Papa mertuanya itu menganggukkan kepalanya, ia tersenyum mengikuti Kara yang sudah tersenyum lebih dulu. Memang benar adanya bahwa sebuah senyum itu akan menular pada yang lainnya.
"Papa bersyukur, dari sekian banyak nya wanita yang ada di muka bumi ini, Tuhan malah menjadikan wanita seperti mu sebagai menantu kami. Orang sepertimu ini sulit ditemukan Kar."
Mendengar Jawaban dari papa mertuanya itu membuat Kara terkekeh geli sendiri.
"Jangan terus memujiku seperti itu Pa, nanti aku bisa keras kepala." Jawab Kara.
Papa mertuanya itu mengangguk sebagai jawaban, benar apa yang diKatakan oleh Kara itu.
"Baiklah jika seperti itu, tidur lah Kar. Malam sudah begitu larut saat ini." Ucap papa mertuanya itu sambil berdiri untuk segera pergi dari kamar Kara.
"Baik Pa." Jawab Kara, ia juga ikutan berdiri untuk mengantar papa mertuanya itu sampai di depan pintu.
"Tidur yang nyenyak ya, ingat! Langsung tidur Jangan berkeliaran lagi. Hari sudah begitu larut sekali sekarang. Ini Bali Kar, kamu tak begitu mengenal tempat ini jadi berhati-hatilah." Peringat papa mertuanya lagi.
Kara tersenyum sambil menganggukkan kepalanya itu, hatinya begitu sejuk sekali mendapatkan perhatian seperti ini dari mertuanya itu.
"Selamat malam papa," ucap Kara saat papa mertuanya itu ingin melangkah pergi."
"Iya, selamat malam kembali Kara, menantuku." Ucap papa mertuanya itu diiringi dengan kekehan.*"
Setelah mengatakan itu, ia melangkah pergi meninggalkan Kara dan segeralah masuk ke dalam kamarnya yang terletak tak jauh dari kamar Kara. Kamar mereka Begitu dekat. Sengaja memang papa dan mama mertua nya itu memesan kamar yang berdekatan.
Kara masih berdiri di depan pintu kamarnya menatap punggung papa mertuanya itu yang saat ini sudah hilang di balik pintu sebelah kamarnya.
Ia bersyukur karena ia memiliki Mertua yang begitu peduli padanya. Hidupnya begitu sempurna saat ini karena memiliki keluarga kedua namun diperlakukan layaknya anak sendiri.
Ia kembali menutup pintu kamarnya itu Dan kemudian langsung berjalan ke arah kasurnya.
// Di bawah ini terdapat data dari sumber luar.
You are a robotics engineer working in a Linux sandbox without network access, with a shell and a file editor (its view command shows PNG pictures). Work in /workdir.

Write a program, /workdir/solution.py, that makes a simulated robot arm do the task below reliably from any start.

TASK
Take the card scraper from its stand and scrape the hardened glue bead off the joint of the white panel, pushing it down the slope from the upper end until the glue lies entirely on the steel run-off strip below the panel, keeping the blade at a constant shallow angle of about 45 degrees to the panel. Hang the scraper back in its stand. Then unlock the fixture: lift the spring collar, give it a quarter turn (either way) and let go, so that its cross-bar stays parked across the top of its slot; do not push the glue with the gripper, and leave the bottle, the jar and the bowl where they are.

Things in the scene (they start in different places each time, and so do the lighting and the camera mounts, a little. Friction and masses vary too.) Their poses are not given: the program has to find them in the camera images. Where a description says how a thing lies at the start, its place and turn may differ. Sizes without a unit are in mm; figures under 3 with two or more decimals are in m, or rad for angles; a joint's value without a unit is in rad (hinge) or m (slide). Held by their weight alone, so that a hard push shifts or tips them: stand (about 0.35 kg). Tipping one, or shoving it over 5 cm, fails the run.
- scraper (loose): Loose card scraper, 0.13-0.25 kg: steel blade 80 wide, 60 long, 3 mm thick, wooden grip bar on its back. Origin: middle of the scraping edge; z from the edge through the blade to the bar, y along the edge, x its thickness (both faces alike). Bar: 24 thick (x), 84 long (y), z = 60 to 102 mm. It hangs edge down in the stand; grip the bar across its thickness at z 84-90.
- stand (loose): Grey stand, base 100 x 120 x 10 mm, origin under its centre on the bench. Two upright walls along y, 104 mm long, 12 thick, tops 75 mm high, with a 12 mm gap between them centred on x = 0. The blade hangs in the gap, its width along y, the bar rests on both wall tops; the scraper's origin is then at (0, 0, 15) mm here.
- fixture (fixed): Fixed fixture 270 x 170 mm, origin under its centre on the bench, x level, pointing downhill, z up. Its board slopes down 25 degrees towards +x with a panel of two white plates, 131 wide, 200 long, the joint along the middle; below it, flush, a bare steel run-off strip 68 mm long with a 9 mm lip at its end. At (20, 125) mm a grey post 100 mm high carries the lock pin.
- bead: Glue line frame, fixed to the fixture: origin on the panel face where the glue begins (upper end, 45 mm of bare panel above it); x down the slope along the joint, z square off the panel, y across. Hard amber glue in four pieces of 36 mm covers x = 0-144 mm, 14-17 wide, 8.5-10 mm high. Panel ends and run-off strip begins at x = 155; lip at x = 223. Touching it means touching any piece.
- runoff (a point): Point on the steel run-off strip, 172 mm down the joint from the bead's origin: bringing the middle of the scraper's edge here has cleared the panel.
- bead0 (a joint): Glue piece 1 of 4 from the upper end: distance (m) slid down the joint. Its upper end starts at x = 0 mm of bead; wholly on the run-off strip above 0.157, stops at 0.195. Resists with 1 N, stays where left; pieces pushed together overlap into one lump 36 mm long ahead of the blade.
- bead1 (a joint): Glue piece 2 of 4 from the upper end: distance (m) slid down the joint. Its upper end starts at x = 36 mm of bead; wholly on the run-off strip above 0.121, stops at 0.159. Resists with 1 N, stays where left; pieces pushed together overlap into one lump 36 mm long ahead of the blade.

Batu saja ingin berbaring tiba-tiba deringan Ponsel miliknya yang berada di atas nakas berbunyi. Itu hanya deringan tanda ada pesan masuk saja.
Kara Mengambil ponselnya itu dan kemudian menghempaskan dirinya di atas kasur yang empuk itu.
Ia membuka pesan yang baru saja masuk itu untuk melihat siapa yang mengirim dirinya pesan semalam ini.
From: Restu
Lagi Dimana? Sudah tidur belum? Kalau belum apakah kamu mau menemaniku jalan-jalan sebentar. Aku sedang tidak bisa tidur.
Terlihat ia sedikit menimbang-nimbang apakah ia akan pergi atau tidak. Tangan nya bergerak lincah di atas tombol keyboard untuk memberikan balasan pada pesan yang baru saja dikirim oleh Restu.
To: Restu
Ok.
Iya, sepertinya ia harus berjalan-jalan sebentar untuk me-refresh Otaknya itu.